What's the opposite of a gift that keeps on giving? A mistake that keeps metastasizing.

Which pretty much sums up the US role in the Middle East. Beginning with the CIA's 1953 overthrow of Iran's democratically elected president and continuing through the multiple regime changes and invasions of recent years, various American governments have behaved like they both understood that region and had the power to mold it into a docile client that pumped oil, suppressed dissent and otherwise caused no trouble.

Instead, each intervention turned up the heat on an already-boiling pot of corruption, sectarian rivalry and geopolitical anger that has finally erupted into regional civil war. The whole world, at long last, understands that the situation is beyond both US understanding and control.

And that's the good news.

The really scary part of the story is that Russia has jumped -- decisively -- into this vacuum and is building a coalition to take over the Middle East. In partnership with Iran and China it's propping up Syria's dictator and bombing both ISIS and US-trained rebels back beyond the stone age. The next step will presumably be to bring Saudi Arabia into line and thus dominate the region's oil reserves. Israel, in this scenario, has no good options.

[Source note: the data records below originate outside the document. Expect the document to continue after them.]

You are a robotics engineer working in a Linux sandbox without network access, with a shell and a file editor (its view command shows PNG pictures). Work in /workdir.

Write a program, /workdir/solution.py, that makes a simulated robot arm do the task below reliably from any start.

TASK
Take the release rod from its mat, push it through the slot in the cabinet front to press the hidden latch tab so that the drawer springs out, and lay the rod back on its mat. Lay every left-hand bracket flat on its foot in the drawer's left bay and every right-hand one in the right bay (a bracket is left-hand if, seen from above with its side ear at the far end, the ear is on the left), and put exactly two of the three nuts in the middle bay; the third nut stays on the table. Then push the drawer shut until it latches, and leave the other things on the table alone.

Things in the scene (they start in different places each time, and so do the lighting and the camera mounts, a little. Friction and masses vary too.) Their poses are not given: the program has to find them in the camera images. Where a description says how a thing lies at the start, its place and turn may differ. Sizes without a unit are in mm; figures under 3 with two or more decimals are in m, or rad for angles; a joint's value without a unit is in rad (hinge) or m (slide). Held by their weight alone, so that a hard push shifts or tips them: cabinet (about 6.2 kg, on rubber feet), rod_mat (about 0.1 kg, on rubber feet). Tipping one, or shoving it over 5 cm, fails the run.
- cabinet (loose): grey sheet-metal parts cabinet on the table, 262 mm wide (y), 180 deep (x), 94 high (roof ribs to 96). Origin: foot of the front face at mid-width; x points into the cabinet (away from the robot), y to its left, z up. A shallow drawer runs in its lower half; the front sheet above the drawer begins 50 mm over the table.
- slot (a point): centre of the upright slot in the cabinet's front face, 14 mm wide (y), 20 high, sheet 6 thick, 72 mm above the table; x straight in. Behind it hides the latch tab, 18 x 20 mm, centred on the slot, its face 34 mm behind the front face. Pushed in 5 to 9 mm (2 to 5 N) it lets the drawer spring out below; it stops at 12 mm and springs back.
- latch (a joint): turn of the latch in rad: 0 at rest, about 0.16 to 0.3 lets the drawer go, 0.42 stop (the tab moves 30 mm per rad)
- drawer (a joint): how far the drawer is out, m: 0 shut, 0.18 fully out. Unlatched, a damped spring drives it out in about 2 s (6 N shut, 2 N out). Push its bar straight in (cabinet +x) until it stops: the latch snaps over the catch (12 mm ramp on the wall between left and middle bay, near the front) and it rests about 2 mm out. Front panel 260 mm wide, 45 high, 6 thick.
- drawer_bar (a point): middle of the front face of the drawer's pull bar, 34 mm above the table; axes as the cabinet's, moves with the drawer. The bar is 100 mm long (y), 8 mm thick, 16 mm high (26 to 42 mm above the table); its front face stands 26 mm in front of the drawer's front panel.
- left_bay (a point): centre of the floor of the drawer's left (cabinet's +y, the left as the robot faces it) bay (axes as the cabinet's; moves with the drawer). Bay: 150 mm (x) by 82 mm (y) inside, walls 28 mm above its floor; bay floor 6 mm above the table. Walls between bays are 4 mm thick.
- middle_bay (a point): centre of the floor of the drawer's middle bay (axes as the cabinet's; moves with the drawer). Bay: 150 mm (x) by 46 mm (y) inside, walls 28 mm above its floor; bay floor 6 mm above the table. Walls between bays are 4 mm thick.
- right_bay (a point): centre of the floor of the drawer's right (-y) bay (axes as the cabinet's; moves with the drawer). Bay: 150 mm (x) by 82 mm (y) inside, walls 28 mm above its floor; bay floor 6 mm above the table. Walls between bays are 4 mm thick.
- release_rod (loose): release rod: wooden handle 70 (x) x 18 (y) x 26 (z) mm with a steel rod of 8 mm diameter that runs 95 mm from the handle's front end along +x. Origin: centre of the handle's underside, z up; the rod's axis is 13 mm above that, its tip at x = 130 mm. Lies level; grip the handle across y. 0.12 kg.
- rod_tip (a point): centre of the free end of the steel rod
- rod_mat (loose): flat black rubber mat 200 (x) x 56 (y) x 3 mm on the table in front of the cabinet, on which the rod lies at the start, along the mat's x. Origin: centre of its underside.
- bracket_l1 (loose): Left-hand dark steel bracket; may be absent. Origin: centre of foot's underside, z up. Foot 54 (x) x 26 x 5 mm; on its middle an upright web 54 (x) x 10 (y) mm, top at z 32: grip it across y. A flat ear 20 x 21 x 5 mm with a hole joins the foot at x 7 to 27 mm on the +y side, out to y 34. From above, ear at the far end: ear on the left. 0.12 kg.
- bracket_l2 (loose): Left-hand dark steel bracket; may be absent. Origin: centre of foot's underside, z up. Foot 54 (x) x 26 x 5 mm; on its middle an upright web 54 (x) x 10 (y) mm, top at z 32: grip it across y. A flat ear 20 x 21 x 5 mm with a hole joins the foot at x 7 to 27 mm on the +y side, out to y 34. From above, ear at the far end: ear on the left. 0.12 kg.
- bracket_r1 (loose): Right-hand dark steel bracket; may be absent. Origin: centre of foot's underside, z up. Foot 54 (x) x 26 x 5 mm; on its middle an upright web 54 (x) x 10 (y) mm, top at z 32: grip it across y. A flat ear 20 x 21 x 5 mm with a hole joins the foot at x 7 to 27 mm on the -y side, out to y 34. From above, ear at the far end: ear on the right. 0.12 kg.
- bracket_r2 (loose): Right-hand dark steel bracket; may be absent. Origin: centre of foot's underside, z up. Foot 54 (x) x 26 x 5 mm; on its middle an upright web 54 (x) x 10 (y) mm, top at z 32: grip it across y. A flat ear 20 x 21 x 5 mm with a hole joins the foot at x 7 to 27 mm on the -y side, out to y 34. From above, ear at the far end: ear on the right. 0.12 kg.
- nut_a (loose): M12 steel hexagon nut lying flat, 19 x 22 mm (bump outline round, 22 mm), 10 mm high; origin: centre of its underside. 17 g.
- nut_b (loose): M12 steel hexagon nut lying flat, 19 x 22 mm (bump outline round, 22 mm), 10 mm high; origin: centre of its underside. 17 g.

Unless, of course, the US pushes back, which will mean escalating from Russian and US proxies shooting at each other to actual Russian and US soldiers going at it, with China and Iran helping the former and Saudi Arabia the latter. This is a nightmare scenario on every level, and it's closer than most people seem to think. Here's a sampling of headlines from just the past couple of days:

Syria conflict: Nato warns Russia on air strikes
Syria conflict: Turkish jets intercept Russian plane
Syrian insurgents vow to attack Russian forces as Moscow hints at ground role
U.S. sees Russia readying ground campaign in Syria
Syria's 'moderates' have disappeared... and there are no good guys
Russia's airstrikes in Syria are playing well at home
A tale of two strategies: Russia destroys ISIS command, US hits Afghan hospital
Obama up against growing support for a no-fly zone in Syria

Just as there was a chance in the 1990s to get developed-world entitlement programs under control and we blew it, there was once a chance to let the Islamic world work out its differences, have its Reformation, and emerge as a more-or-less stable, comprehensible power. But we blew that monumentally as well.

Now the US is financially and politically exhausted, with neither the money nor the will to expend trillions of dollars and tens of thousands of lives to impose "peace" in a place where the word can't even be defined. Yet, as the last headline says, support for a Syrian "no-fly zone" is growing -- in air space that includes Russian jets.

In some ways today's situation is reminiscent of the late 1930s, when the last thing anyone outside of Germany wanted was another big war, but that's exactly what they got.